Alienation results in sensations including (but not limited to) powerlessness, shame, despair, delusions, hostility, social withdrawal, feeling constantly threatened or self-destructive, which are all pandemic within industrial civilisation. Its outward manifestations are on the rise everywhere that industry and 'development' have become the social norm, not just in the capitalist 'Old World' but now China, India, Africa. Alienation is needed for how our bodies are currently regulated in ways both great and small by being enmeshed within norms and expectations that “determine what kinds of lives are deemed livable or useful and by shutting down the space of possibility and imaginative transformation where peoples' lives begin to exceed and escape [the system's] use for them” (Susan Stryker). It forms a society of individuals largely isolated and dissociated from each other and themselves, despite the crowded cities, depressed, apathetic or filled with violent and directionless anger; and we identify it in how the dominant social mode pushes us further into this estrangement. It's the anguish of the living subjected to a deathly regime, and a condition that must be struggled against to overturn the whole social order – which we are demanded to adapt ourselves to fit. To adapt ourselves to ever-more limited and virtually superfluous roles, at any time liable to be replaced like a faulty cog. Beneath the surface of modern life, we live in what can only be described as a state of captivity, and the neurotic way we internalise this reality to cope with it seeps out and permeates our every interaction. The loss of perspective that the overwhelming totality of the current system engenders, casting a shadow over all past ways of life, makes it easier to be fooled when we're told that it is us who are maladjusted, malfunctioning, and when the system's guardians tell us they have just the cure for the mysterious undermining of life.

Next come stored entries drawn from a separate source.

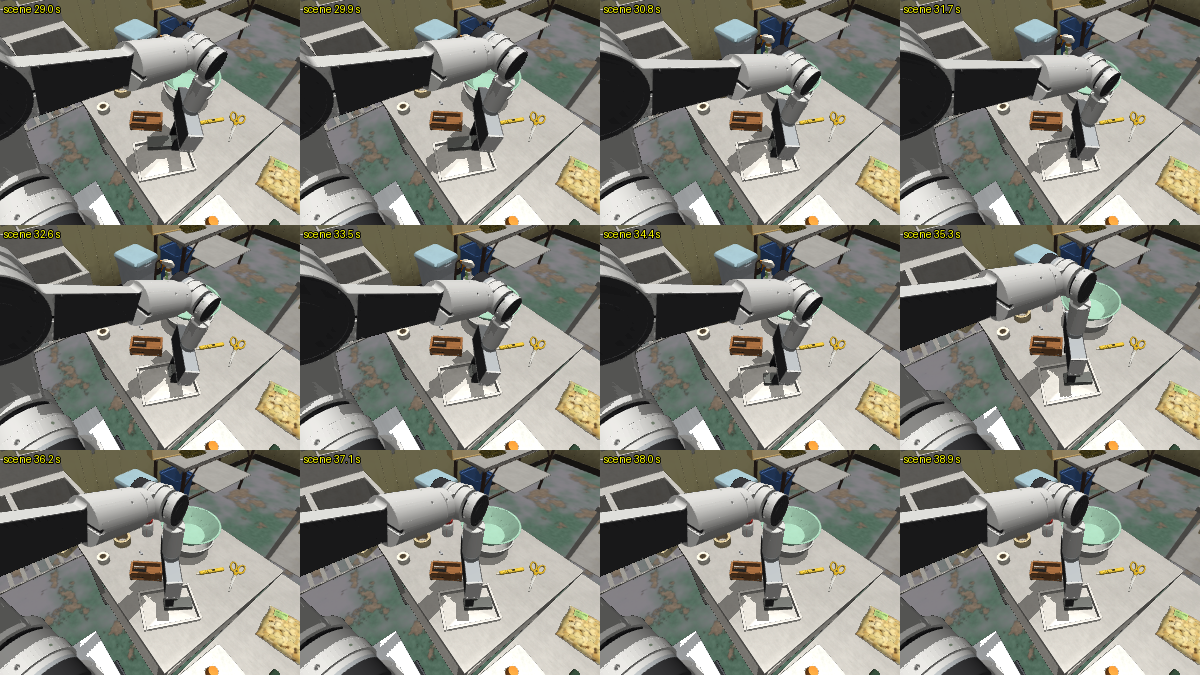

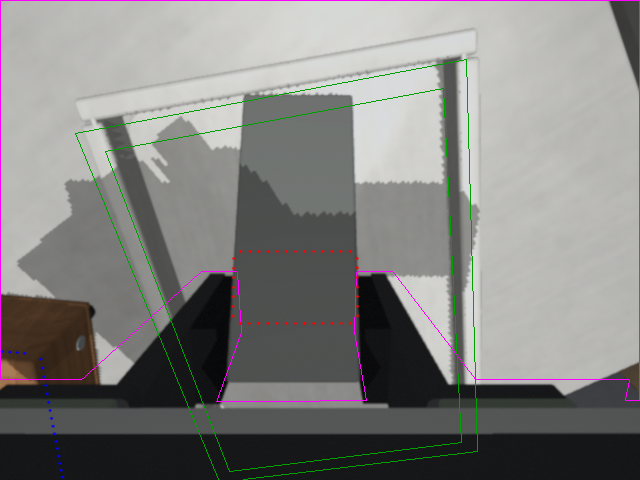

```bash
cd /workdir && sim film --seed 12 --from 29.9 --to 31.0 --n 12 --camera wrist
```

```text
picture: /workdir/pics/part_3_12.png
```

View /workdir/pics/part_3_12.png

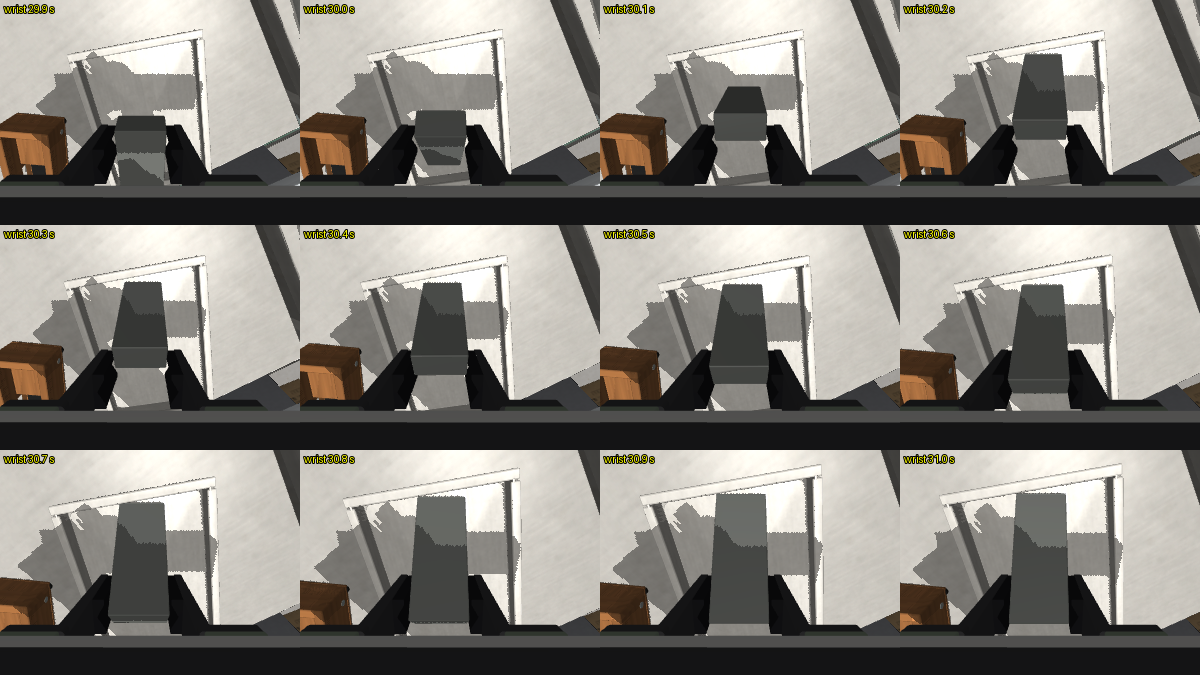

Yet in spite of generations of 'naturalisation', psychological immiseration tells us we are not at home in the world of social media, council estates, gated communities, artificial parks, billboards, office blocks, traffic jams, cash machines, asylums, factory farms, call centres and other prisons, stuck in a flaccid cycle of work, nuclear families and programmed entertainment. This is the environment our pre-determined interactions, which we all go through every day, has created; yet it is created against us and our own self-determination. Our health (inseparable from that of our landbase), solidarity, spontaneity, and indeed in the era of vast climate changes even our continued existence itself is jeopardised by our own alienated activity. The blackmail of the market keeps our habits and relationships, more often than not, not just delaying but actually antagonistic to the fullness of autonomous creativity. Mass social organisation is the separate power that stands apart from us as individuals, regulating and imposing on us, as the truly human-scale in life is dwarfed by an unending cycle of representations, bureaucracy, requirements, regurgitating what is; and what cannot fail to oppress us. The conditions of life forced upon us by the economy, the State and technological society have become powers that rule over and direct us, not tools to use as we see fit. The segregation from a multitude of lifeforms displaced by the city not just unfamiliarises us with our planet, but makes it much easier to participate in the industrial structure devouring everything.
Ignore these facts we may, they continue to come back to haunt us in the unarticulated precarity of our helpless dependence, the interpersonal violence, the deadly sadness. Self-medication doesn't cut it. Reality TV can't mask it. The chatter of the crowd won't drown it out. We are under mental and physical occupation by the capitalist-industrial system, leaving the firm but false impression of there being no outside, no choice, no escape. Is this really what we could call living?